Recuerdo cuando era pequeño e iba por las puertas pidiendo con una hucha de porcelana con forma de cabeza y que representaba a una de las tres razas: africana, asiática y un indio de las praderas americanas. Nos los daban en la escuela para pedir por la calle el día del DOMUND. Después en el colegio había verdaderas pugnas entre clases, a ver cuál era la que más dinero sacaba, marcado en unos termómetros de cartulina colocados en el zaguán que daba a la entrada del patio.
Todos los años venía un misionero a hablarnos de los niños o jóvenes de otros países, de las dificultades en la que vivían, pero siempre nos contaban que, a pesar de la lucha por salir adelante, aquellos niños siempre estaban contentos, y esto nos enardecía el corazón. Cuando la pandilla salíamos por la tarde, a recorrer las calles del pueblo, mordisqueando un trozo de pan con un duro chocolate de ronchar, nos veíamos de misioneros, en situaciones de aventuras peliculeras y con un fervor por llevar a Cristo a los demás que ya me gustaría para mí ahora.
Dos de aquellos chavales llegaron a serlo. He visto partir a chicos y chicas jóvenes a la aventura del amor de Dios con la mochila al hombro, con lo imprescindible, pues llevaban el corazón a rebosar. Ahora les veo pasar por mi mente y me los imagino en el barro de la necesidad hasta la cintura. Cuando hablo con ellos, la hermana que me cuenta la última historia de la pandemia en su comunidad, el cura que me informa de todas sus andaduras pastorales y sociales, la religiosa que necesita un puñado de euros para sacar a una familia de una necesidad límite, jóvenes que se toman un año, después de terminar la carrera, para echar una mano (muchos se quedan para siempre)… me impresionan sus diálogos de vida y descubro, que a pesar de las muchas dificultades por las que pasan, mantienen siempre la sonrisa en su rostro y la esperanza en sus palabras.

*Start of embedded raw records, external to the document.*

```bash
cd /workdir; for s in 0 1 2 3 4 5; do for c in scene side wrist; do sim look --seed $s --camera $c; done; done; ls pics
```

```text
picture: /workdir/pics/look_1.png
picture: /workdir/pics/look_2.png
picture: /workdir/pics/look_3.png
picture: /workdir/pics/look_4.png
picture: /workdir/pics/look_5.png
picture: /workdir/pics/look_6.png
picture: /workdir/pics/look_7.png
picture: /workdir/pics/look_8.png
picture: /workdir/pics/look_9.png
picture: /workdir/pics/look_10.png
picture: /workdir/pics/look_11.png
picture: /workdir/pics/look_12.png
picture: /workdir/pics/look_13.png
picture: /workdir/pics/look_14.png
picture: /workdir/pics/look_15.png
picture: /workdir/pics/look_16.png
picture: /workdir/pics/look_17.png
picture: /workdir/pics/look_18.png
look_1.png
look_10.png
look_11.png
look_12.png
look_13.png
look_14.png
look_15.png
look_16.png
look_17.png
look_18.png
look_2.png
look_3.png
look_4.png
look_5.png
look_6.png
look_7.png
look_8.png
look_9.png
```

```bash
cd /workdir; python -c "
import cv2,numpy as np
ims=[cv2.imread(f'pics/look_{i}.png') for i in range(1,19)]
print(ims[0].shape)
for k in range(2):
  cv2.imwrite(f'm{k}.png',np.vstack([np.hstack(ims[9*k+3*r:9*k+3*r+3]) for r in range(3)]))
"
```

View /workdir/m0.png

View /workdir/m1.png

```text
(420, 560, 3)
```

Son vidas duras, pero son vidas evangélicas. La premura de llevar a Cristo a los demás, la necesidad de conformar sus comunidades con las apostólicas de los primeros siglos de la Iglesia, la salvación realizada en todas las dimensiones de la persona, la libertad como exigencia y camino, son metas que van trabajando al ritmo del evangelio y de la fraternidad de los creyentes. Todas las personas que están en la misión, que marcharon en silencio, buscando unos cielos nuevos y una tierra nueva, nos ayudan a nosotros, a los que nos quedamos en casa, a ser también misioneros. Gracias.